Volume 3:The Great Surges (1921-1927)

$49.80

I Love This Land – Patriotism and Revolutionary Cultural Activities in

the 1920s

In 1938, faced with a land of beacon fires and devastated souls, the

poet Ai Qing wrote these lines: “Why are my eyes always brimming with

tears? Because I love this land so deeply….” (Ai Qing: I Love This Land

(17.11.1938). The original poem reads: “If I were a bird,/ I too should sing

with a hoarse throat:/ This storm-battered land,/ This river that forever

rages with our grief,/ This furious wind that blows endlessly,/ And the

incomparably gentle dawn from the forest…/ –then I died, / and even my

feathers rotted inside the earth. / Why are my eyes always brimming with

tears? / Because I love this land so deeply….” This is a bleak echo that

reverberates through the corridors of Chinese history in 20th century.
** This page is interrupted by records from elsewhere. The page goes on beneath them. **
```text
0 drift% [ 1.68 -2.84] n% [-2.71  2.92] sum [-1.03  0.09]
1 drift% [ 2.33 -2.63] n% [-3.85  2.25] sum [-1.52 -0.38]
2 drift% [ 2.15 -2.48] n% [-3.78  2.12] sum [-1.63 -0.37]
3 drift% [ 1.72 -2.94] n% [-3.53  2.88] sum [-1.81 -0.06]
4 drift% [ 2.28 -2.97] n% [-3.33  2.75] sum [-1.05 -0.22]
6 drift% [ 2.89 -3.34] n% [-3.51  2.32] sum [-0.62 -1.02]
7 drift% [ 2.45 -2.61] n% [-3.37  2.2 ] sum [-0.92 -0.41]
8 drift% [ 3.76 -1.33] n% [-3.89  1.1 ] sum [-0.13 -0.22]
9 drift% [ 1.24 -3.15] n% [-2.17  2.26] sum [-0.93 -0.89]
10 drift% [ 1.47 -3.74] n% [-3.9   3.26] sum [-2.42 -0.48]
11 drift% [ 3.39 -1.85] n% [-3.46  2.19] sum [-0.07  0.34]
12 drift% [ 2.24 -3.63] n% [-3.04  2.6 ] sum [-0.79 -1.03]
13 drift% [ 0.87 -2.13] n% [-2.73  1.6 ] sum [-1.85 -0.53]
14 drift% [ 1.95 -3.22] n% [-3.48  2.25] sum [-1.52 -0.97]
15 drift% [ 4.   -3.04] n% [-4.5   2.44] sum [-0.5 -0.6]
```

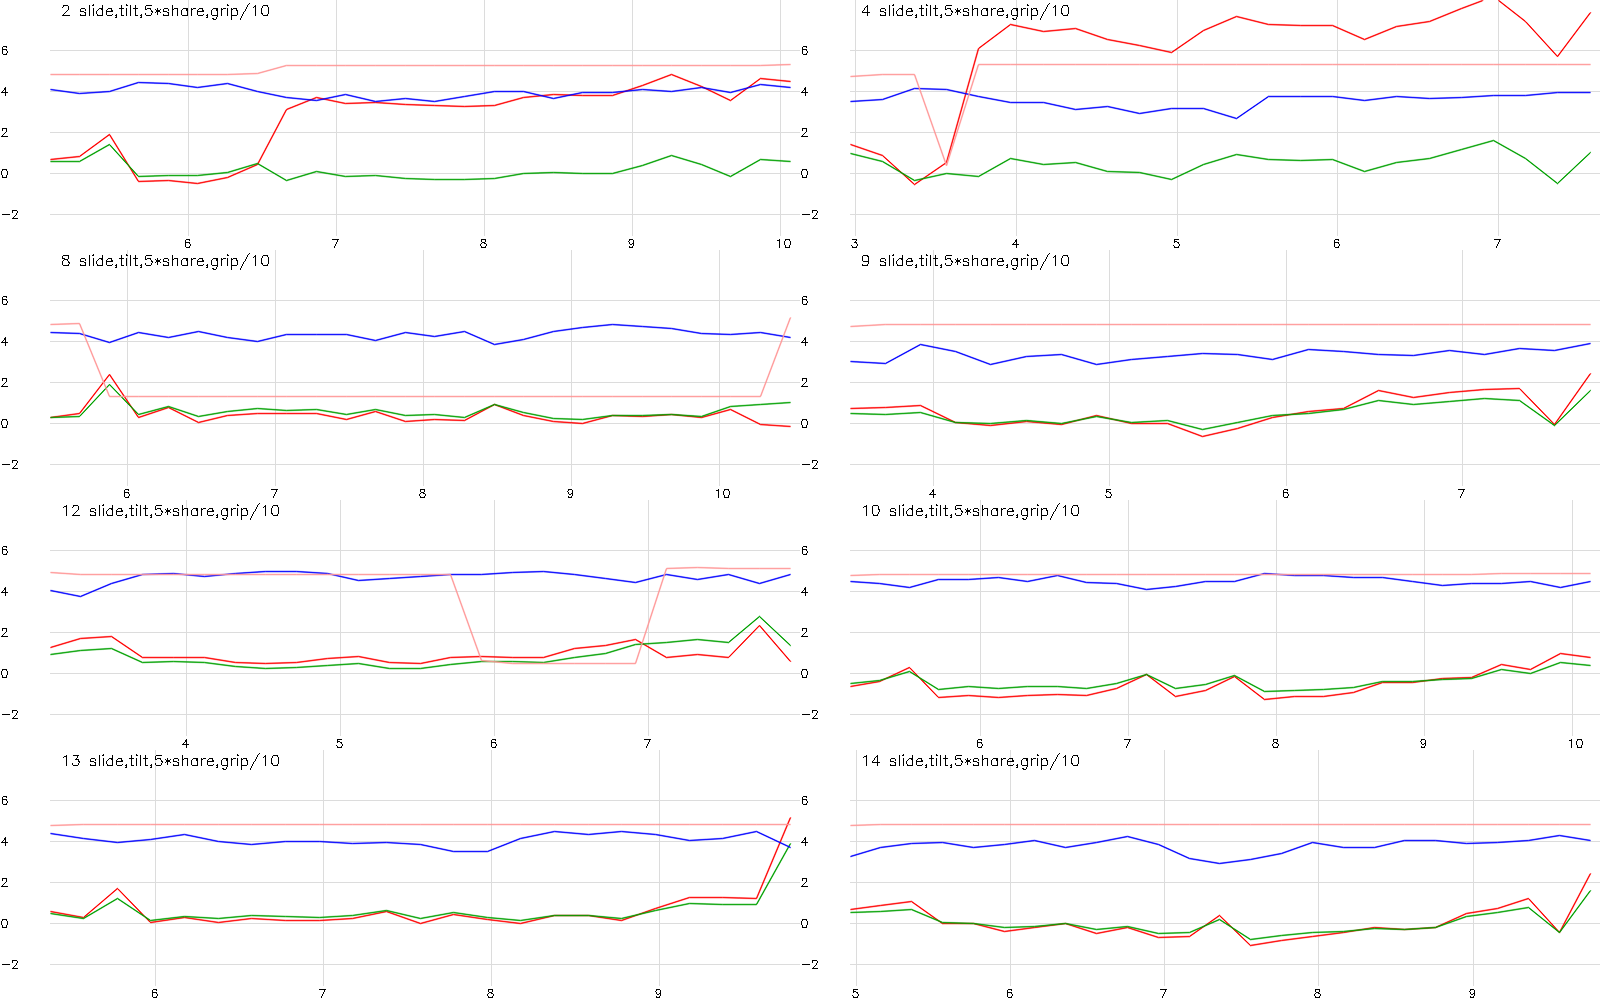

This

is the main tone of Chinese cultural activities in the 1920s. The 1920s is a

historical turning point of Chinese culture in 20th century. Around the central

era axis of saving the country and alleviating the plight of the people, the

Chinese nation in the 1920s explored and groped for various truths to save

the country and the people with pluralism of ideas, diversity of actions and

a hundred schools of thought—the cultural ecological pattern embodied

in the May Fourth Movement they inherited. Proposals and experiments

came out in a kaleidoscope on social transformation. However, the Japanese

imperialist invasion put an end to the historical conditions for the existence

and development of cultural pluralism in China in the 20th century. The

severe crisis of the survival of the nation-state forced nationalist and radical

ideas and their programmes of action to emerge from the diverse cultural

ecologies to be the main theme of the times. The most striking of these

was the newly established CCP of this period, which, after absorbing and

adapting of Sun Yat-sen’s new Three Principles of the People, put forward

a National Revolutionary programme to defeat the imperialism and warlord

rule. In the era of outraged nationalism, this programme gradually became

the dominant trend that led the revolutionary cultural activities in China in

the 1920s. Despite the Waterloo of the “April 12” coup in 1927, the cultural

and political ideas of the democratic revolutionary programme guided the

spirit of the “left-wing” process of Chinese culture in the late 1920s and

early 1930s. They kept merging and fusing into a national, scientific, public

and new democratic cultural trend in the fire of the Resistance Against

Japanese Aggression.

In the main thread that Chinese culture in the 1920s transformed

from an ecological pattern of diversity to radical National Revolution

(Northern Expedition) and nationalism, the book captures the cultural

forms, phenomena, events and trends of the 1920s, such as theatre, cinema,

humanitarian thought, feminist thought, Civil Education, modern Chinese

nationalism and the early women’s movement of the CCP, in an attempt to

place the main thread in the context of the emergence and development of

this serial social and cultural activities.

In a sense, today’s China is a mirror of yesterday’s history.The Chinese

modernity itself is a modern continuation and evolution of tradition. The

questions raised, the efforts made and the results produced in the 1920s are

still working in our thinking and acting silently. Present diverse cultural

landscape, the diverse ways of life, and the various value judgements and

solutions to the fate of the nation in the new era of globalisation are indeed

somewhat similar to those of the 1920s. First, although things have changed

a lot, and the worries of saving the country and relieving the people’s

hardship have been replaced by the great rejuvenation of the Chinese

nation, patriotism and concerns about the country and the people are our

eternal original intentions. Understanding history means understanding the

present. Second, it is still an unaccomplished historical project to construct

democracy, human rights and the rule of law. How to sort out, inherit and

carry forward the rich cultural heritage and resources left to us in the 1920s

is worthy of our serious reflections.